1. There is a pretty easy way to rectify stolen land. Give it back to the owners or heirs.  There is a point where remoteness from the act of aggression, uncertain inheritance of the original claim, and unwillingness to injure parties who have mixed labor and resources with the land for improvements and maintenance may redeem a claim, however redemption is not automatic. See the recent case in which Bayer was held liable for atrocities they supported in WWII.  The office of the Duke is a lot like a corporation, in a very real sense it is the duchy that was sold in 1443 and granted to the current line in 1813. Corporate transfers retain debt for past actions of that corporation, at least to the value of the corporation at the time.  The is not much remoteness to the act of aggression. While the line of prior inheritance is almost completely opaque, the parties who have fee simple titles are the parties who have maintained and improved most of the lands for the past 200 years or so could keep the same or better title. At most what is due the duchy in a voiding of title would be the price paid in 1443, divided over the appraised value of all freed properties.

2. In contract theory that which you would call consideration. What specific actions must the duke carry out, that if he fails must make restitution from his personal funds, resign from office, or otherwise suffer penalties?
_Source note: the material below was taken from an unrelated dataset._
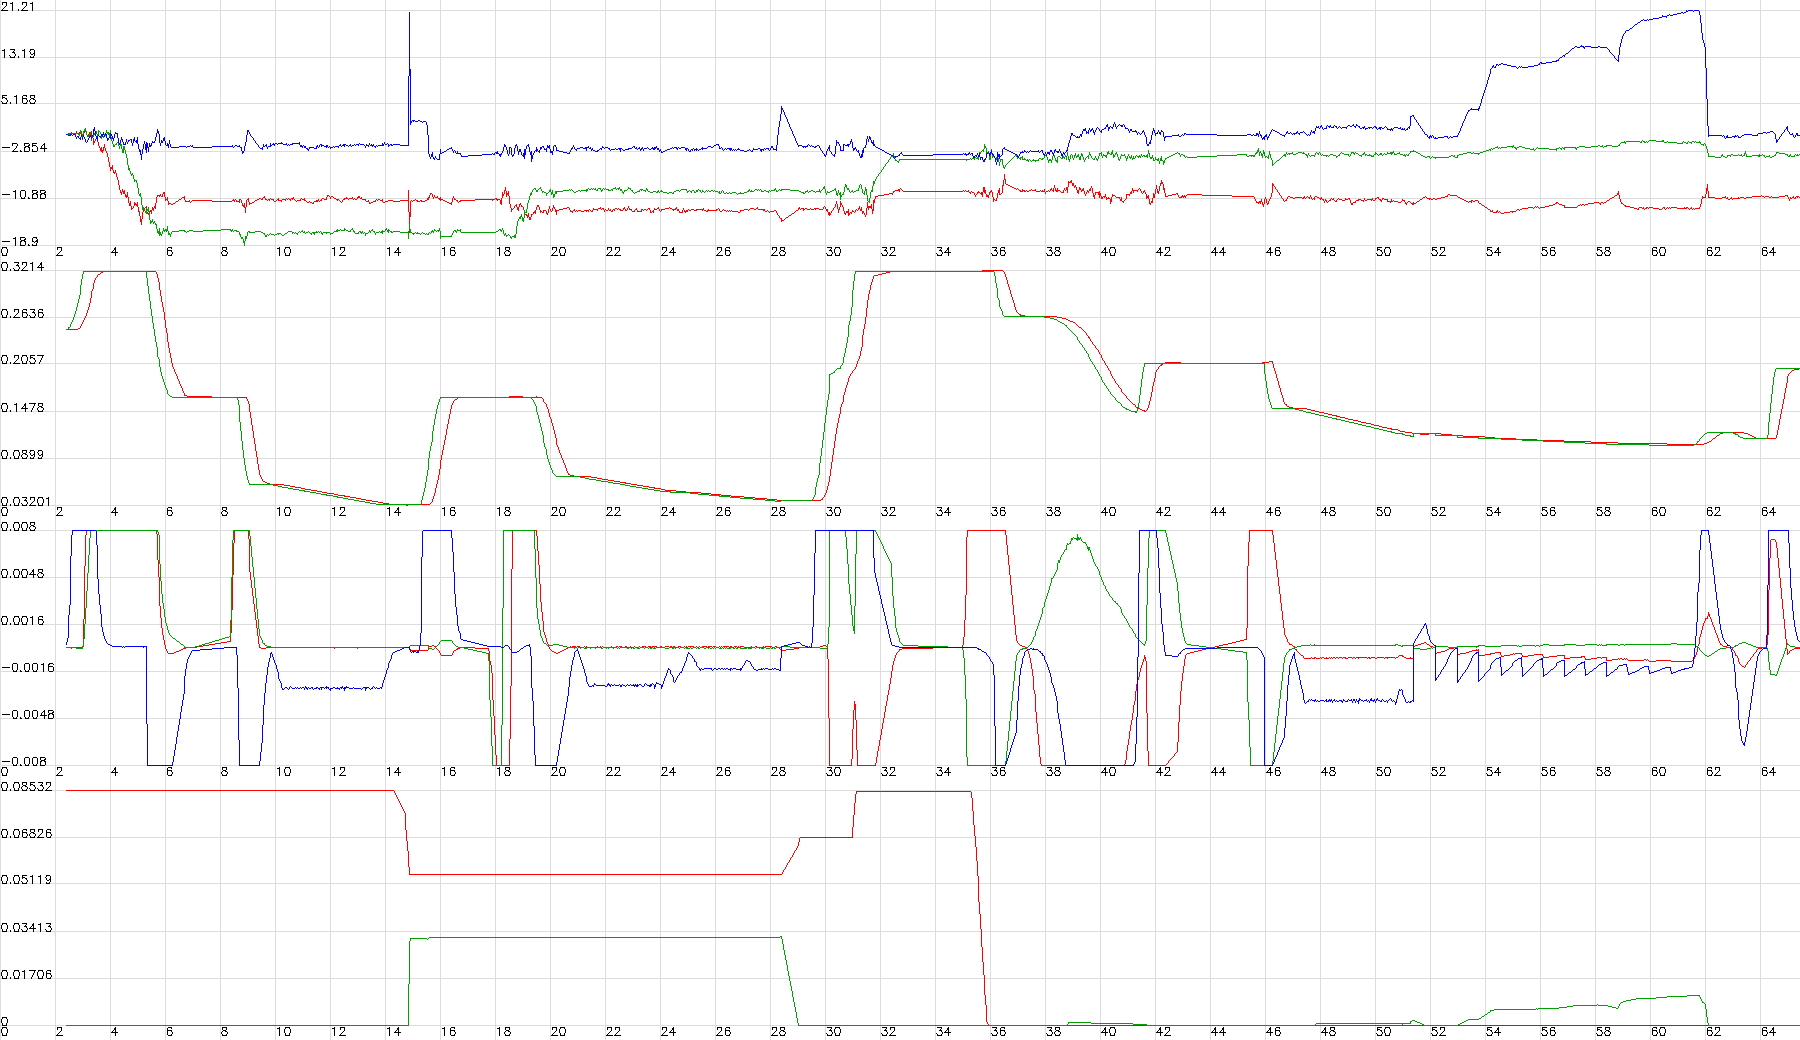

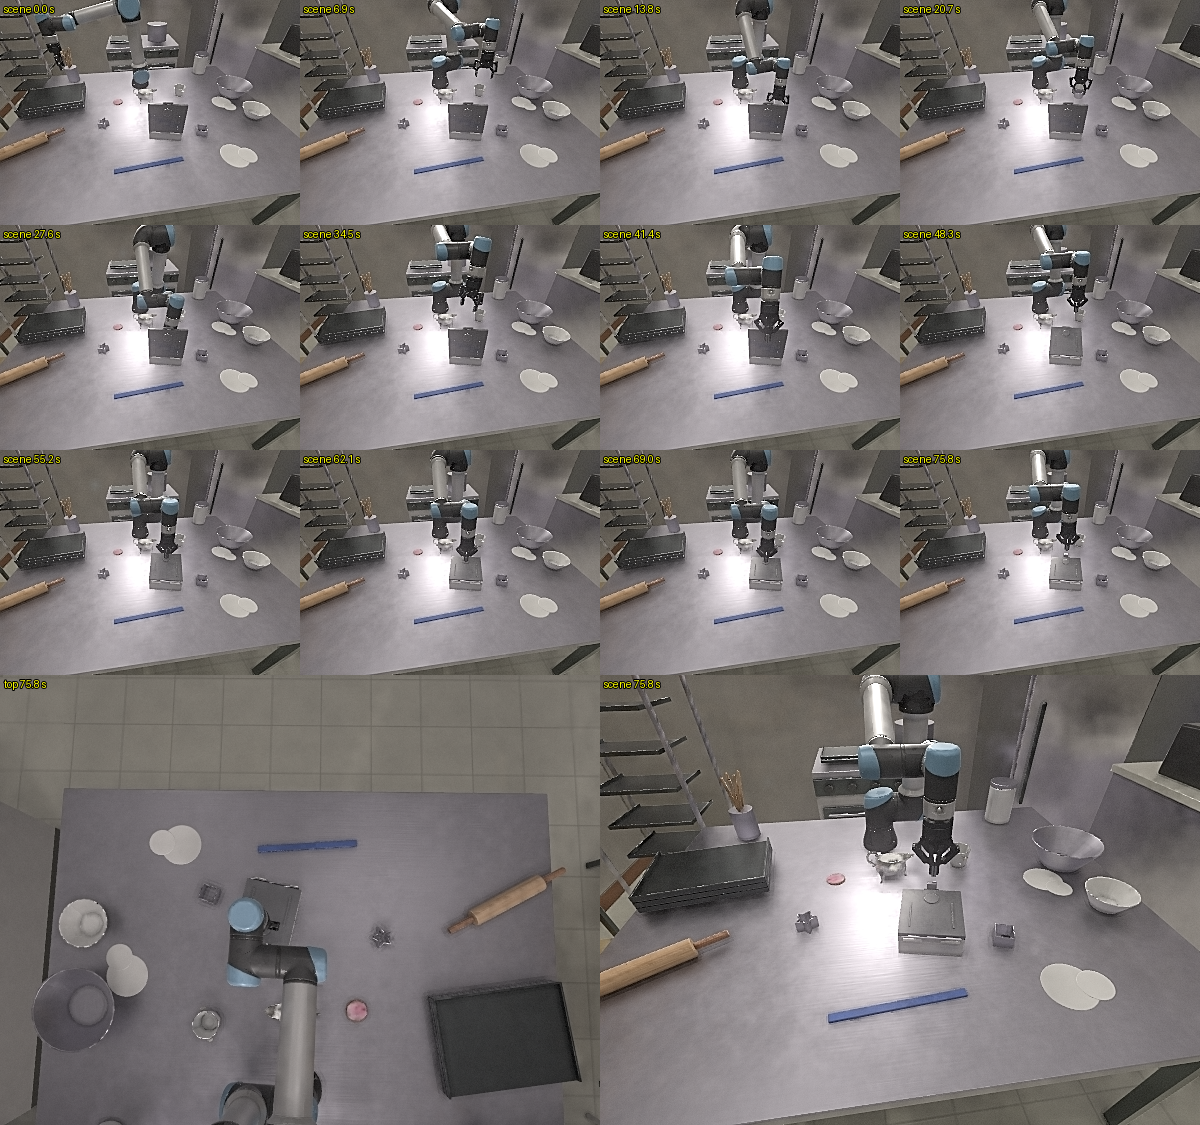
The very fact they you call him sovereign is a very strong indicator that he has no real legal duties in a factual sense, as a sovereign is functionally defined as one is answerable to none save themselves.

3. Show to me in the text and backed by fact all of the following: a) offer, b) acceptence, c) meeting of the minds, and d)consideration. within the luxemburg constitution between the duke and all current alleged citizens. https://www.constituteproject.org/constitution/Luxembourg_2009.pdf?lang=en

Additionally the claimed right of legislation within the nation means that the terms are always shifting. Consent is not possible when it is not clear what exactly is being consented to.

Hi, WorBlux .Now there is a reply I was praying for.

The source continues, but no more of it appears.